しかし労働保険においては、保険料の支払いと保険給付との関係は、民間の保険ほどには重視されない。保険料を支払っていても『労働者性』がなければ支給されないのだ。
・雇用保険は入口に関門
それでも雇用保険の場合は、役員や『事業主』(法人代表も含む。以下同じ)の同居の親族を加入させようとする際に、先に述べたように資料審査があり、そこの関門を問題なく通過しているのだから、その後も労働様態がそのままなのであれば、雇用保険の給付についてはまず間違いはない。
この場合は、『保険料を払っていた』ということよりも、保険者たる国の機関であるハローワークが『労働者と認めていた』という事実が大きいのだと言える。
労災保険も保険者は同じく国だが、雇用保険の被保険者だからといって無条件で労働者と認められるわけではない。これは、ハローワークと監督署の仲が悪いわけではなく(個人的にはそういう場合もあるかもしれないが)、監督署長は監督署長で独立して労働者性を判断するからだ。
以前、法人代表の別居の親族という関係の労働者(当然、雇用保険の被保険者)が、就業中に目のケガで病院を受診した労災があった。病院代を請求する〝労災5号様式〟という書類を普通に病院に送り、それが監督署に届くと、姓が同じだったため、その関係性を詳しく聞かれた。

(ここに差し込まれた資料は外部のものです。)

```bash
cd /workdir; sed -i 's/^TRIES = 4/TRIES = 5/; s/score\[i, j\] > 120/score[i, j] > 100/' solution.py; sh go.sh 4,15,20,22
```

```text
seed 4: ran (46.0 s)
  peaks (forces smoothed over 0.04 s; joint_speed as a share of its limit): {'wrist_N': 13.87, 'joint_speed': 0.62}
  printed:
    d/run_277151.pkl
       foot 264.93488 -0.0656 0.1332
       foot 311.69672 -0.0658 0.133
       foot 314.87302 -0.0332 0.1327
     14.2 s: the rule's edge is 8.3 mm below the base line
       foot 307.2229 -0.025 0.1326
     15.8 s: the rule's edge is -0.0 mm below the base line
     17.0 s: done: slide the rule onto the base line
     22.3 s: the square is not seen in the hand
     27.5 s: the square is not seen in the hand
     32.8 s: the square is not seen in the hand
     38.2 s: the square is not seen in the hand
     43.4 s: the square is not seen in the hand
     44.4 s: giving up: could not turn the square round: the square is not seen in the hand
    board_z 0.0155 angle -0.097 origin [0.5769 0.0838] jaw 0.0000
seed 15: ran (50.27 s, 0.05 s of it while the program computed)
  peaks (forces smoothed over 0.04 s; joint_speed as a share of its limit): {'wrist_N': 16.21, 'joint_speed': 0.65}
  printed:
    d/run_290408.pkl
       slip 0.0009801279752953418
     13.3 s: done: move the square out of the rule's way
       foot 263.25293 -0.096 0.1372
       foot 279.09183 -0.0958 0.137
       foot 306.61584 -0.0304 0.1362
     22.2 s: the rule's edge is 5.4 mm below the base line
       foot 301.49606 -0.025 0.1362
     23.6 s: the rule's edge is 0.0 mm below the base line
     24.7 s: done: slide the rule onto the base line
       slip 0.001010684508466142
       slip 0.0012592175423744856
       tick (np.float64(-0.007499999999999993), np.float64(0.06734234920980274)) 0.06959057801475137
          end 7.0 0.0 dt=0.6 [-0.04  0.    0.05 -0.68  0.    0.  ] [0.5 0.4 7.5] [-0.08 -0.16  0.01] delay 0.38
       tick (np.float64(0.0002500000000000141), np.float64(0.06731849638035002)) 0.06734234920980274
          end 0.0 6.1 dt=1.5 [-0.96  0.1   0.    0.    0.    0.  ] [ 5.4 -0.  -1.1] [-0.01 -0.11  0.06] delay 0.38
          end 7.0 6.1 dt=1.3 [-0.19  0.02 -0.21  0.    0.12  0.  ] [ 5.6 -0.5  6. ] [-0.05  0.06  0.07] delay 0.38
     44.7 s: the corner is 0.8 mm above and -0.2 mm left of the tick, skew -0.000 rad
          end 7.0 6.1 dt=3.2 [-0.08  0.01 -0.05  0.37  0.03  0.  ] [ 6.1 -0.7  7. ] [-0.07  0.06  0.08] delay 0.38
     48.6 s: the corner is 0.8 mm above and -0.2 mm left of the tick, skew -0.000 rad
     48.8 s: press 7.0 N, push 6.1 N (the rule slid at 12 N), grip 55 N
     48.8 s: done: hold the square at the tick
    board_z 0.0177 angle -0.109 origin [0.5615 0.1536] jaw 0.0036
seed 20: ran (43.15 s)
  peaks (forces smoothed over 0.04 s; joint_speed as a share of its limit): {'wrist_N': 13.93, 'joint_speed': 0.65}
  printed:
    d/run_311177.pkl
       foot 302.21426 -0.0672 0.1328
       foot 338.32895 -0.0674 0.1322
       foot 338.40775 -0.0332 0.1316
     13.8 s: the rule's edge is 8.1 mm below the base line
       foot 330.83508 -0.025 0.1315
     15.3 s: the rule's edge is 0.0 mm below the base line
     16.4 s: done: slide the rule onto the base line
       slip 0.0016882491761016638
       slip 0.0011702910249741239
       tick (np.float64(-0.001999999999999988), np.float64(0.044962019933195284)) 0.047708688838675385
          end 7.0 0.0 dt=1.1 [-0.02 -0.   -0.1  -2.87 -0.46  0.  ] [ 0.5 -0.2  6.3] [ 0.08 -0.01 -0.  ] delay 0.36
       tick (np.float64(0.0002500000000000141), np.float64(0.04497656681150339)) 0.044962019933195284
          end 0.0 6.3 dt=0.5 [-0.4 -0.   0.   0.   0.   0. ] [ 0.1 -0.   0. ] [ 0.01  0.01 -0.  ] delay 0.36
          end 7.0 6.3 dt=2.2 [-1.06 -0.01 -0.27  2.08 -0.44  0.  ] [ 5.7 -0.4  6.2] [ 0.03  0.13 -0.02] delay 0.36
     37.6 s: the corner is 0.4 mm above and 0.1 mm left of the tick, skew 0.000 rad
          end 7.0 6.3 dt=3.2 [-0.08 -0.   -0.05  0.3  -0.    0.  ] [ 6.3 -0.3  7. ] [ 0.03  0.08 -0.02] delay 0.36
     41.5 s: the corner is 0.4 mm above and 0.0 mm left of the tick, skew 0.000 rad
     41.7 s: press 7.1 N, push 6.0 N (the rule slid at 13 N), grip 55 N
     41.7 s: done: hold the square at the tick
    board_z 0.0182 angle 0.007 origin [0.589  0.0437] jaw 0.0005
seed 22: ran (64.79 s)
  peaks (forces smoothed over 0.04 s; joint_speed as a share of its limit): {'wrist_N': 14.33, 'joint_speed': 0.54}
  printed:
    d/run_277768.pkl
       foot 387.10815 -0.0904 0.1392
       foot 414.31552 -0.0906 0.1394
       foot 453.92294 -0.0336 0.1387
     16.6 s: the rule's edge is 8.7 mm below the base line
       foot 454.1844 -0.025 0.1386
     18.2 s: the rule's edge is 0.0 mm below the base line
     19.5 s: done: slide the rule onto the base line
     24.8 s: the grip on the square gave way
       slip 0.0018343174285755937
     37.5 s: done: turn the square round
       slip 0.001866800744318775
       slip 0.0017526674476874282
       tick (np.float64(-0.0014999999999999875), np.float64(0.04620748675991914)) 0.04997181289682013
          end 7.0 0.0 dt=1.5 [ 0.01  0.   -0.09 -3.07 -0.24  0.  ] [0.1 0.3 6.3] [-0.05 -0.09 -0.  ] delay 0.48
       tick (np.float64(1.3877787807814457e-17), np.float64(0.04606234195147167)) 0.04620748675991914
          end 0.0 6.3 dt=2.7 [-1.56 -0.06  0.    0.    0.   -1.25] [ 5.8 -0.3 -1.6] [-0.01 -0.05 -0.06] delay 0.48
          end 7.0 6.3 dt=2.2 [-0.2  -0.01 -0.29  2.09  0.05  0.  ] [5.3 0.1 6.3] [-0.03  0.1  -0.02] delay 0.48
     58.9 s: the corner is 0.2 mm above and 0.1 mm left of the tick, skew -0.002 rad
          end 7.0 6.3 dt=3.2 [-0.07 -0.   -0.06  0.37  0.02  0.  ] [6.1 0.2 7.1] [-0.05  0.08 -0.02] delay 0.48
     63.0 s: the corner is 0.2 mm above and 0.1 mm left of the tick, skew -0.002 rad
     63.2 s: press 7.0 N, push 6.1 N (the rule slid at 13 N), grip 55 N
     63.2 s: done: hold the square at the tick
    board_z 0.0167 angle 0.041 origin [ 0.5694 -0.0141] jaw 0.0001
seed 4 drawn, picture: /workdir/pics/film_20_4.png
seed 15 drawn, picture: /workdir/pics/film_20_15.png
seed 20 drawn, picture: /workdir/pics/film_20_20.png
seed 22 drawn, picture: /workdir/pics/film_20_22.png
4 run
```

幸い問題なく労災適用となり、間もなく回復したが、目のケガなので、最悪の事態を想定すれば監督署がこだわるのも無理はない。
このときは、聞かれなかった『雇用保険の被保険者』という事実についても説明したが、労働者認定の傍証の1つにはなるだろう。
同居親族のアルバイトは要注意
問題は、役員の場合はちょっと考えられないが、人手が足りないときに事業主の同居の親族(高校や大学の休み中のお子さんなど)をアルバイトで1日だけ雇い、ケガをしたような場合だ。
この場合は、雇用保険はそもそも適用の余地はない。
また、ケガをしたアルバイトがお子さんの友達など赤の他人なら、たまたま初めて来た人が現場に入ってすぐにケガした場合でも、問題なく労災は適用になるが、これが同居の親族となると原則としては労働者でないので労災保険の適用はない。
『46.事業主の隣の息子は労働者』で触れたように、他の労働者がいることを前提として、労働条件が他の『労働者』と一緒であり、待遇面でも優遇されている状況になければ、例外として『労働者』として雇うことも可能な場合もあるが、『労働者性』の証明は結構大変なことになってくる。
事業主たるもの、その辺の準備は事前に怠りなくやっておくべきだ。